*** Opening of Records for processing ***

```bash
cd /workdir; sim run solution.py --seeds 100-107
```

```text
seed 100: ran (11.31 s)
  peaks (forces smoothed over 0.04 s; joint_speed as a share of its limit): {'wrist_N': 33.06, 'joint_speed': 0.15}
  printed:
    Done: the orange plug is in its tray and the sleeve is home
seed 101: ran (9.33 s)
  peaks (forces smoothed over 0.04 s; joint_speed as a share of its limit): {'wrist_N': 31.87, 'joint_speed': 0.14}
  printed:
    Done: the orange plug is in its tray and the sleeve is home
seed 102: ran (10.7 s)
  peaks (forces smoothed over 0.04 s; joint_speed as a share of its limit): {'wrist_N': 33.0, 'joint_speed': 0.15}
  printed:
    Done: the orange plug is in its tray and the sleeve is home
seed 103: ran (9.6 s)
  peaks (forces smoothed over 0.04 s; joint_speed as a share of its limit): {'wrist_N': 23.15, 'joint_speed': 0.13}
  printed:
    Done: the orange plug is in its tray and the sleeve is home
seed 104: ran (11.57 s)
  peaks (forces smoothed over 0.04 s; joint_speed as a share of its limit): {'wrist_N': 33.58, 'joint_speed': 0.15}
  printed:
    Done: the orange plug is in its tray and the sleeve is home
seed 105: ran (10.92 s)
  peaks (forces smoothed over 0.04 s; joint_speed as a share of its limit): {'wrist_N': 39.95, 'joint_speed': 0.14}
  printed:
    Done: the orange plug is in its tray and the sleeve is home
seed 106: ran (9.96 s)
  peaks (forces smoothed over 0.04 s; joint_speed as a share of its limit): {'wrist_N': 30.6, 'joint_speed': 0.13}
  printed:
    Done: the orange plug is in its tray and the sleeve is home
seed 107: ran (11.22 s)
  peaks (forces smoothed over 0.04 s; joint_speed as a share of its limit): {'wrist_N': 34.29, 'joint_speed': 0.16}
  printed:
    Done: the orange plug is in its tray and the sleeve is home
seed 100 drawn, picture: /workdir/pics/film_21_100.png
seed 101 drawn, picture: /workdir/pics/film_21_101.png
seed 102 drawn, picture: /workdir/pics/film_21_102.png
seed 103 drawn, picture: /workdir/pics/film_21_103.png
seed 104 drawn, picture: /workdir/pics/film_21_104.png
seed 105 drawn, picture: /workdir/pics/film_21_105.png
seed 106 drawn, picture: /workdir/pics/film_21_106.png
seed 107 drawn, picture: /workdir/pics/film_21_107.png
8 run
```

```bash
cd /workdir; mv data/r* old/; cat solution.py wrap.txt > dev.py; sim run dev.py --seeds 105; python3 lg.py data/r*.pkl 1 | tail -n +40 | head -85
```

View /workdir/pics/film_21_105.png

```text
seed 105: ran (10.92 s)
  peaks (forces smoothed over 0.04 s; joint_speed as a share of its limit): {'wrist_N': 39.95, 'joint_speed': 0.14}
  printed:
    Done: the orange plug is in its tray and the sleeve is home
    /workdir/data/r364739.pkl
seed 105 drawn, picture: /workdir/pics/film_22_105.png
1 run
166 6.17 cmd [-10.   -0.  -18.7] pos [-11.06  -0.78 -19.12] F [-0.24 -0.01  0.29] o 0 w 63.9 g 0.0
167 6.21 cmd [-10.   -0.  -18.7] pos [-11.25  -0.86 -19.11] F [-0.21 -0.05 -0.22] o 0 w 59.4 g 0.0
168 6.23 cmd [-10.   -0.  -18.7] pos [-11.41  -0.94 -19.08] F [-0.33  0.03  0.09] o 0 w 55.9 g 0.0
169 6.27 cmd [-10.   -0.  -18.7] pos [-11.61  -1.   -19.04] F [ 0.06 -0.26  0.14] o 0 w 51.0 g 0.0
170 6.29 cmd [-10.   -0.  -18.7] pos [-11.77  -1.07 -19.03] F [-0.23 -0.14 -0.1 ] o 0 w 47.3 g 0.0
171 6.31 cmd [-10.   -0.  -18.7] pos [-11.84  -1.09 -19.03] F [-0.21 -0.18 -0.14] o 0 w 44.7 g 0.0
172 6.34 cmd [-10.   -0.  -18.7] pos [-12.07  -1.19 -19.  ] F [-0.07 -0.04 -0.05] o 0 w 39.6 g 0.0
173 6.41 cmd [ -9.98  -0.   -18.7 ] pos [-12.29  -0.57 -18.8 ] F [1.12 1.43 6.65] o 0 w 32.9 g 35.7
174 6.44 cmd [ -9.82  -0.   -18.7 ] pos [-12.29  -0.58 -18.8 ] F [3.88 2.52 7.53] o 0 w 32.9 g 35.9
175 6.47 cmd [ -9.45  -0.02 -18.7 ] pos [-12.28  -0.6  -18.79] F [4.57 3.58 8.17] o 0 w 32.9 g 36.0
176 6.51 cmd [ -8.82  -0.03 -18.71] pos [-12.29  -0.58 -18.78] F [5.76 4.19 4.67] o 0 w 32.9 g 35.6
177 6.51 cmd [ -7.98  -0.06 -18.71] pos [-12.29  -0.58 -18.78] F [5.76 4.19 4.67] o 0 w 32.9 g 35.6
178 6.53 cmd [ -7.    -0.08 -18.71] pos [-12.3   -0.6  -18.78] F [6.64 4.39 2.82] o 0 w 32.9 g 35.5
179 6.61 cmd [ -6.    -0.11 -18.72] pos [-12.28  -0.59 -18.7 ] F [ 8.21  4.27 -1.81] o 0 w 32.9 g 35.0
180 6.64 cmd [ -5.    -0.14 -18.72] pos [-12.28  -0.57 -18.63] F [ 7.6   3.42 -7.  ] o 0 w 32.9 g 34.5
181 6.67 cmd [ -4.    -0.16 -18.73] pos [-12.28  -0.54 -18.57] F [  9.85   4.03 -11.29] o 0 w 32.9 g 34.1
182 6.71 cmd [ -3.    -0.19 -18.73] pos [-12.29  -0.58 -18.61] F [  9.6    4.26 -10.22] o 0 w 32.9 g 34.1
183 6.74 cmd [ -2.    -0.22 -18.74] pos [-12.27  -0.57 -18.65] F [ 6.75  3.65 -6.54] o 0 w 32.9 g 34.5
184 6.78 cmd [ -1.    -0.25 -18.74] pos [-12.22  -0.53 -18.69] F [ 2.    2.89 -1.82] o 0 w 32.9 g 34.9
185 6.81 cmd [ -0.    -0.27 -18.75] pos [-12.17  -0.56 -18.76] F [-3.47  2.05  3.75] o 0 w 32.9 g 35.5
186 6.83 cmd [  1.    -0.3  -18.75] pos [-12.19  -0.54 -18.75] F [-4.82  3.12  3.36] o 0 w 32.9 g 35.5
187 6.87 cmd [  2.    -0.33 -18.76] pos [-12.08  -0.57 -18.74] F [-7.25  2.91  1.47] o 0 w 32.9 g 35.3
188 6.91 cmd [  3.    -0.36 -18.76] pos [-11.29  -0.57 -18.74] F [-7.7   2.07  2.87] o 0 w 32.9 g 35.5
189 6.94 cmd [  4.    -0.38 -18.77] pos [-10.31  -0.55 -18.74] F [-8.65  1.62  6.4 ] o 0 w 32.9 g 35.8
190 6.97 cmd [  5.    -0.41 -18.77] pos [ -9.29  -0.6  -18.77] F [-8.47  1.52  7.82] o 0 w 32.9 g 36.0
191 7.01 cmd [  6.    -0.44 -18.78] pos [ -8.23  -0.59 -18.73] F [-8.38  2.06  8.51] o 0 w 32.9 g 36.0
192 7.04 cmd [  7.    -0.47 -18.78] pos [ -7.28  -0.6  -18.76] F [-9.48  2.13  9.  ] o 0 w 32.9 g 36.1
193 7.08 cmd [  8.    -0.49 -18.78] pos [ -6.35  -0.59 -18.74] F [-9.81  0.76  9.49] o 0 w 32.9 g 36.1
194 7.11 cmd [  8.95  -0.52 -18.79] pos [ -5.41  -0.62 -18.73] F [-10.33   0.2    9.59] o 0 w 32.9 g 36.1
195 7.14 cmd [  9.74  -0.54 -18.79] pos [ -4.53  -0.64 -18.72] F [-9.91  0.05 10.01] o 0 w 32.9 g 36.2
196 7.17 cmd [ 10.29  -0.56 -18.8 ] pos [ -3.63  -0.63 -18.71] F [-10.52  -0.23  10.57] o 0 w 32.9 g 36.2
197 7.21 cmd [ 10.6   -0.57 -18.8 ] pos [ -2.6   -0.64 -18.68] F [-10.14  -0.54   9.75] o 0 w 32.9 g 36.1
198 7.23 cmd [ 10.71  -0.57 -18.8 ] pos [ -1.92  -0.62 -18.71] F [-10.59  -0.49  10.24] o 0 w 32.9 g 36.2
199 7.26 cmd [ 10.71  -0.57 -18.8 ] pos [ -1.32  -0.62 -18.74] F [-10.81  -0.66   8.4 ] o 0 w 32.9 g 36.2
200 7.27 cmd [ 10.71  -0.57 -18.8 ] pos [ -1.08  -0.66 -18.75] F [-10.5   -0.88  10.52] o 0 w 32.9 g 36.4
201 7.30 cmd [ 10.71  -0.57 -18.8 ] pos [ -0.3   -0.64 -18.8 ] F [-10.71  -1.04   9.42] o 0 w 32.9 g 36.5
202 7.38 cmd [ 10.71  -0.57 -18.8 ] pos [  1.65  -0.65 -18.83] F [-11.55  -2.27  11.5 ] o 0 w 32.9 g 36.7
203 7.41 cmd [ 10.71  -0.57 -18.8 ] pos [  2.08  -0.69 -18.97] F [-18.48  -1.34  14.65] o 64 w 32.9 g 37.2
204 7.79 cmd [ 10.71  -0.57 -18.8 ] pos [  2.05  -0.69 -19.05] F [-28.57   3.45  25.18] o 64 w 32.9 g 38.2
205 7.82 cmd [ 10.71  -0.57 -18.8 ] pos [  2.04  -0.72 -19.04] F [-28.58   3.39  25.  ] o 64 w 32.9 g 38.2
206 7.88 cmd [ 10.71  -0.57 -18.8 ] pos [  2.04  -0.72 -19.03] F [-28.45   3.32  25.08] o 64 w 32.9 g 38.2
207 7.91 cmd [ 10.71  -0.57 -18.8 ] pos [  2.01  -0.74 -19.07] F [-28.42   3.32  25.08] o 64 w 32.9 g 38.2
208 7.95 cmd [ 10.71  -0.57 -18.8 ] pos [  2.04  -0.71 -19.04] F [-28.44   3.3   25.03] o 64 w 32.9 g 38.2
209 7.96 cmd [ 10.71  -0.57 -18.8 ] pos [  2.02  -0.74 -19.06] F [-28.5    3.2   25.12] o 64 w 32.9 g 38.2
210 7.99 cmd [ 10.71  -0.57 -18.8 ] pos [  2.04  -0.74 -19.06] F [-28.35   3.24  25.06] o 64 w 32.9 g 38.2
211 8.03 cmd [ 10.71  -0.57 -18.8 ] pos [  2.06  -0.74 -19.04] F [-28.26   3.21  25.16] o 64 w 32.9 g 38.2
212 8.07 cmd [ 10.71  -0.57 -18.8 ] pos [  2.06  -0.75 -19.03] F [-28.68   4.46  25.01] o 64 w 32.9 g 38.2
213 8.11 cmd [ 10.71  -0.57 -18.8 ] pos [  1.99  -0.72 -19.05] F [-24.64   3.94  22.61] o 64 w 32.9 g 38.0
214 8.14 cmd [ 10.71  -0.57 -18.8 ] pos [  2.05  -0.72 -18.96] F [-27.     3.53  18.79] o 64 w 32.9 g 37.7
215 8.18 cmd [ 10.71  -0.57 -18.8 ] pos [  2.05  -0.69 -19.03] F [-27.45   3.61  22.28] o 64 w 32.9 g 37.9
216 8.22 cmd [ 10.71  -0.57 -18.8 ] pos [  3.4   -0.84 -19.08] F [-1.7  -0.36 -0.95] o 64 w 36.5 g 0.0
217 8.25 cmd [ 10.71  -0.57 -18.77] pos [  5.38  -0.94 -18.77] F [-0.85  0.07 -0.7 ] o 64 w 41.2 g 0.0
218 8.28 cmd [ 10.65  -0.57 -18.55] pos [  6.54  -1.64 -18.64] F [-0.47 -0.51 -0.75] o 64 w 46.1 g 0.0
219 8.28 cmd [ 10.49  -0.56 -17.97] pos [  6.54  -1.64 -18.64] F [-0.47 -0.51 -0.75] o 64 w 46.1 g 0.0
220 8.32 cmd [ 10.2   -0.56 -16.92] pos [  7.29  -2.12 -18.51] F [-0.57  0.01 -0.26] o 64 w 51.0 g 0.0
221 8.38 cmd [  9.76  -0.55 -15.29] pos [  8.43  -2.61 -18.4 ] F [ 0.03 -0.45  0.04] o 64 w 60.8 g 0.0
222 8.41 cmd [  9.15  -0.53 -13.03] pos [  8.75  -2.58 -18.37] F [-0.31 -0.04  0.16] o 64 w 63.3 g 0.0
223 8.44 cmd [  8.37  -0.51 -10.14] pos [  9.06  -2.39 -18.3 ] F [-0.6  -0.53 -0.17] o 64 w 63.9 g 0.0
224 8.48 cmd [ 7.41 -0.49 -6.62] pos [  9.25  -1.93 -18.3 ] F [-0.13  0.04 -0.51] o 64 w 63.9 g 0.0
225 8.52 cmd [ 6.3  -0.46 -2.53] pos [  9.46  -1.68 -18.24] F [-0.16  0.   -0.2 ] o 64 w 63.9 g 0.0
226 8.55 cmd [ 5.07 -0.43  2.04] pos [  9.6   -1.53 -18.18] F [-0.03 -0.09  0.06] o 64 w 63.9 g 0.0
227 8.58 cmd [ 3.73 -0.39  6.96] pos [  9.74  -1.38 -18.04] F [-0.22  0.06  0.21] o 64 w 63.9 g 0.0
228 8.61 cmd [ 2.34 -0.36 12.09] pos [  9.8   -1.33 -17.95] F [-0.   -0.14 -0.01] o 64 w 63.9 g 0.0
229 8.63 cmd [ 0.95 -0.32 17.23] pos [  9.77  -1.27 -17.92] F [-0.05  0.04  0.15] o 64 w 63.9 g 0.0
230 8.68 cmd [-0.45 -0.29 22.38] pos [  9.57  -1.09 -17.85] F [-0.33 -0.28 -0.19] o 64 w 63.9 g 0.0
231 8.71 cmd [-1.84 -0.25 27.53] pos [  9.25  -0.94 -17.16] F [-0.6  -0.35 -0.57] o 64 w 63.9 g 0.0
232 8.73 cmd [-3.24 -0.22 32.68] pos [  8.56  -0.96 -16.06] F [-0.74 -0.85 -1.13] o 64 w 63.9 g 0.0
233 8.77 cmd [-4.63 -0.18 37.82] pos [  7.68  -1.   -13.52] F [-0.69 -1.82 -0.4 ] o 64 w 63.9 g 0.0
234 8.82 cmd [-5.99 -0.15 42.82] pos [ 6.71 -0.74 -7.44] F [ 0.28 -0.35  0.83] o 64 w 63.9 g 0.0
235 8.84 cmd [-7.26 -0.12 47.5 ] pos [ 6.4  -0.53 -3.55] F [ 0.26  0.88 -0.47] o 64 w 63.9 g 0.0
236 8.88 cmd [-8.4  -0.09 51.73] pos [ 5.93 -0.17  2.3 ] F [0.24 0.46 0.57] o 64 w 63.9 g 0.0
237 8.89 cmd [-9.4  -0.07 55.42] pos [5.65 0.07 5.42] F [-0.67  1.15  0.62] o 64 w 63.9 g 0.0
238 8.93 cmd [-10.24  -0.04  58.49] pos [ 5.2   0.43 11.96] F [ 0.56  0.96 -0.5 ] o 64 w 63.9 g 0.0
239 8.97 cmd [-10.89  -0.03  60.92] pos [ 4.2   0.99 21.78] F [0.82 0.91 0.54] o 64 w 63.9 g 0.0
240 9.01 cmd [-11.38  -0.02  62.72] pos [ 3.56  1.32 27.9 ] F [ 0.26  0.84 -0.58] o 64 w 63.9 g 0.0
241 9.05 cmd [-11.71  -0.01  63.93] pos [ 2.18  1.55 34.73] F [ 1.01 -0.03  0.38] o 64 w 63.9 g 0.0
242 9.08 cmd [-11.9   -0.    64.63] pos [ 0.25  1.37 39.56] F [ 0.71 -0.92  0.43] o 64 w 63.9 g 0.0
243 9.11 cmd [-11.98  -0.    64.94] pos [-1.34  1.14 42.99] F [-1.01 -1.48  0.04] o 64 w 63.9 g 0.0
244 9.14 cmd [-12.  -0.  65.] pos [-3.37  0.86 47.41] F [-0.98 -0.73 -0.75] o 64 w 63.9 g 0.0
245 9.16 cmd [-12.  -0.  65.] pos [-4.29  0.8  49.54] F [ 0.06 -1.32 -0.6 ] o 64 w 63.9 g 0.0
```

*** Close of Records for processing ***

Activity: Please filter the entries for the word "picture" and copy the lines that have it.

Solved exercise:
seed 100 drawn, picture: /workdir/pics/film_21_100.png
seed 101 drawn, picture: /workdir/pics/film_21_101.png
seed 102 drawn, picture: /workdir/pics/film_21_102.png
seed 103 drawn, picture: /workdir/pics/film_21_103.png
seed 104 drawn, picture: /workdir/pics/film_21_104.png
seed 105 drawn, picture: /workdir/pics/film_21_105.png
seed 106 drawn, picture: /workdir/pics/film_21_106.png
seed 107 drawn, picture: /workdir/pics/film_21_107.png
seed 105 drawn, picture: /workdir/pics/film_22_105.png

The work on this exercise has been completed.